Israel's F-35I "Adir" Declared Operational

The Israeli Air Force declared its fleet of F-35 stealth fighter jets operational, just a year after receiving the first aircraft. Israel becomes the first country outside the US to operate the F-35

Photo: IDF

A year after arriving in Israel, the "Adir" (F-35I) fighter was declared operational today (Wednesday) by the Israeli Air Force. The fifth-generation fighter jet, manufactured by Lockheed Martin, is considered one of the world’s most advanced fighter aircraft.

"The declaration of the squadron's operational capability is occurring at a time in which the IAF is operating on a large scale in a number of fronts, in the constantly-changing Middle East," said Maj. Gen. Amikam Norkin, Commander of the IAF. "The operational challenge, which is becoming more and more complex each day, receives an excellent aerial response. The 'Adir' aircraft's operational status adds a significant layer to the IAF's capabilities at this time."

Following a series of tests and fitness examinations, the aircraft was found fit for operational activity. "The inspection examined missions and scenarios that include all of the operational elements required to fly the 'Adir,' from the ground to the air," shared Lt. Col. Yotam, Commander of the 140th ("Golden Eagle") Squadron, which operates the F-35. "I am confident in the division’s capability to reach operational preparedness and feel that the pressure is positive and healthy."

The first two fighters arrived in Israel on December 12, 2016. Today, the IAF has nine at its disposal, five of which were chosen for the inspection.
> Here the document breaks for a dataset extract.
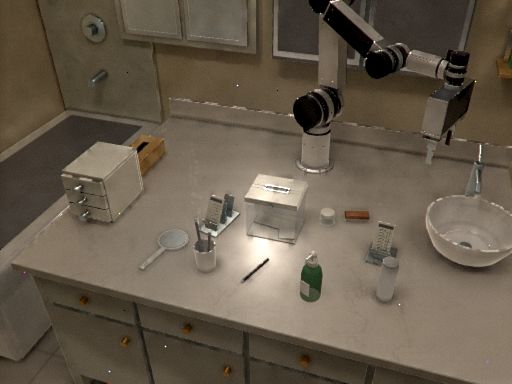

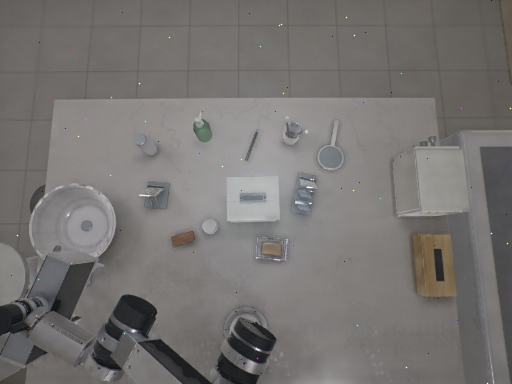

The Israeli F-35 is the first outside of the United States to be declared operational, preceded only by the US Marine Corps and US Air Force.

"The initial operational capability inspection examined more than the squadron’s readiness to operate the 'Adir,' it tested the entire IAF. The inspection dealt with multiple elements in the IAF: the various directorates, the 'Golden Eagle' Squadron, the ATC Unit, Nevatim AFB, the Central Control Unit and many more," said Lt. Col. Yotam.

The IAF’s standpoint, to adapt itself to the fifth generation instead of adapting the "Adir" to the IAF, posed a new challenge every day. "The main theme that characterized the past year was learning. Every day in the past year ended with a debriefing in which we learned something new: about the aircraft, about its systems, operation, and maintenance," said Maj. D, Deputy Commander of the 140th Squadron.

The 140th Squadron’s aircrew members are among the first F-35 aircrew members in the world, a fact that strengthens their sense of mission. "Flying the 'Adir' is exciting every time, from wearing your flight suit and unique helmet to starting the engine. Getting excited from the overwhelming thrust, the ease in which you climb and begin performing your mission." 

"The integration of the 'Adir' is one of the largest challenges that the IAF has dealt with, mainly because of the pioneering nature of the project. 80 percent of the things we do and learn here are things we taught ourselves," shared Lt. Col. Yotam.

Throughout 2018, the "Golden Eagle" Squadron is expected to integrate six more fighters, while the next aircraft are scheduled to land in Israel early in the summer.

"We have yet to complete our acquaintance with the aircraft. We still have tests, development of combat doctrines and extensive learning before us," concluded Lt. Col. Yotam. "We haven’t stopped learning thinking and developing upon being declared operational. The establishment of the division does not end with this inspection; it just begins. Will the 'Adir' participate in the next military campaign? I have no doubt. An aircraft like this brings capabilities to the IAF that it didn’t have before; it is an important strategic asset."